China's historic city of Ningbo puts itself on the map

Ningbo people are not accustomed to isolation. Neither do they relish living in the shadow of Shanghai, a half-day's sail to the north. For some decades these have been the conditions of life in this 1,000-year-old port city, conditions which local officials are now determined to overcome.

Their determination is getting tangible support from Peking, despite a pullback of port-development plans elsewhere in China. Ningbo was one of 14 coastal cities opened to foreign businesses two years ago. Local officials claim it has not been set back by the central government's shortage of funds or the retraction of special decisionmaking powers granted to coastal cities.

``In Ningbo, there has been no slowing down,'' insisted Vice-Mayor Chen Zheliang recently. He said the central government had invested some $600 million in Ningbo in the past decade and several major construction projects were under way.

Walking the tree-lined streets of the old commercial center, where two- and three-story wooden houses stand behind white-washed walls, it is easy to imagine what Marco Polo saw when he visited here in the 13th century. Ningbo was then one of the world's busiest ports and had completed the first stage of a port-development program that began under the Southern Song (Sung) Dynasty (1127-1279). Located near the southern end of China's Grand Canal, which was built in the Sui Dynasty from 605 to 618 AD, Ningbo's waterways and harbor have since made it a trading center that has generated considerable wealth for its citizens over the centuries.

Now, under the more liberal policies of master-planner Deng Xiaoping, Ningbo's greatest asset is its harbor at Beilun, which can accommodate 100,000-ton freighters at pierside. That is more than three times the tonnage Shanghai can unload, and carriers often transship their cargo here for Shanghai and ports on the Yangtze River.

But Ningbo has another asset -- also out of proportion to the size of this city of 600,000 people -- which could prove to make a crucial difference in its future.

Some of the most prosperous trading and banking families in Hong Kong, Taiwan, and other overseas communities are from Ningbo. Before the Communist victory in 1949, many were wealthy capitalists such as Lu Xuzhang, the ``red millionaire'' who stayed in China and turned over his property to the state. Many have become successful elsewhere.

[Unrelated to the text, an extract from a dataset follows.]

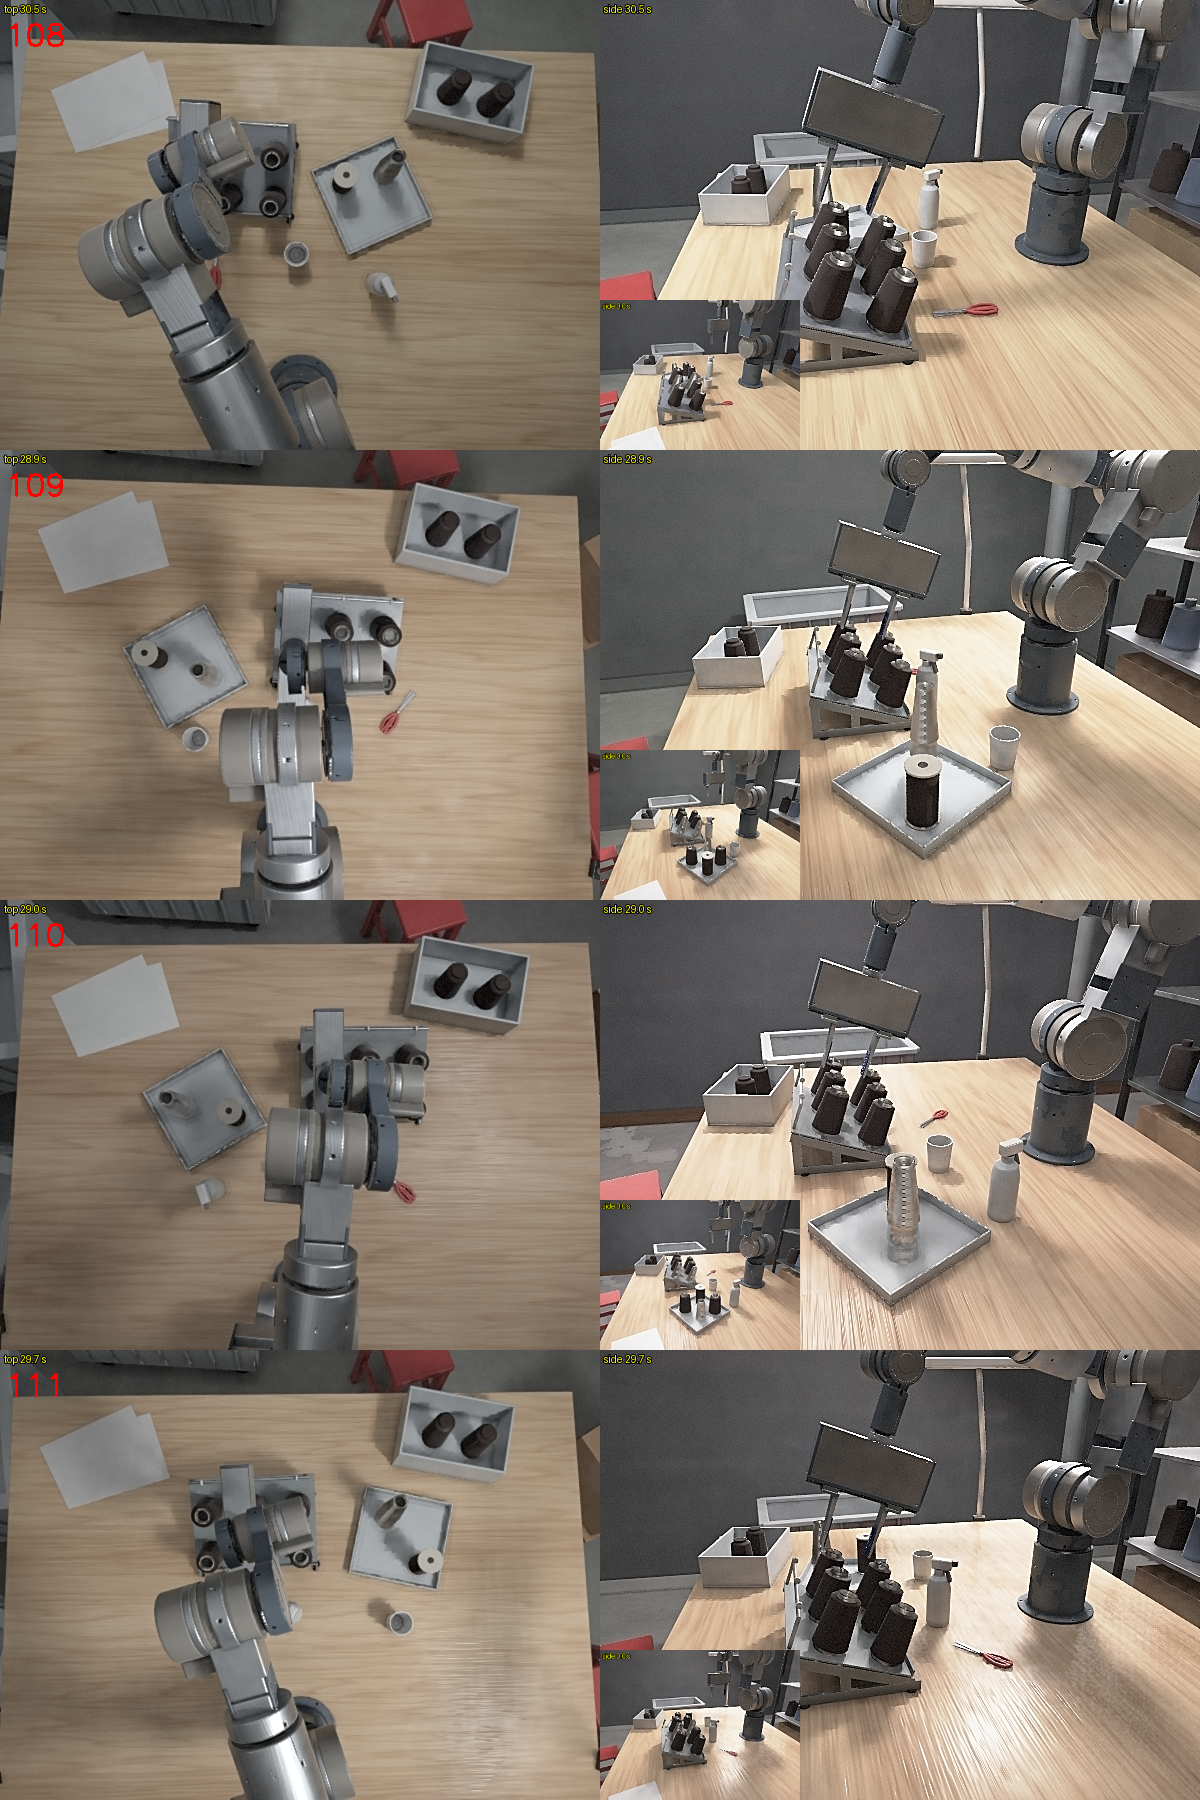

At least one member of this older generation of native sons is prepared to help his home town. Hong Kong's Pao Yue-kong, chairman of Hong Kong Worldwide Shipping Group and a personal friend of Chinese leader Deng Xiaoping, is already involved in planning Ningbo's future. Vice-Mayor Chen said that during Mr. Pao's first return visit to Ningbo in 1983, he was impressed with the newly enlarged port facilities and proposed a steel plant for the city. Pao has agreed to help raise the $3 billion needed for the project.

Such high-profile politics has rescued Ningbo from the plight of less fortunate coastal cities that are fighting for Peking's attention. Meanwhile, government ministries are funding the expansion of an oil refinery and petrochemical plant here and are planning to build a new airport for international flights to be completed in 1988.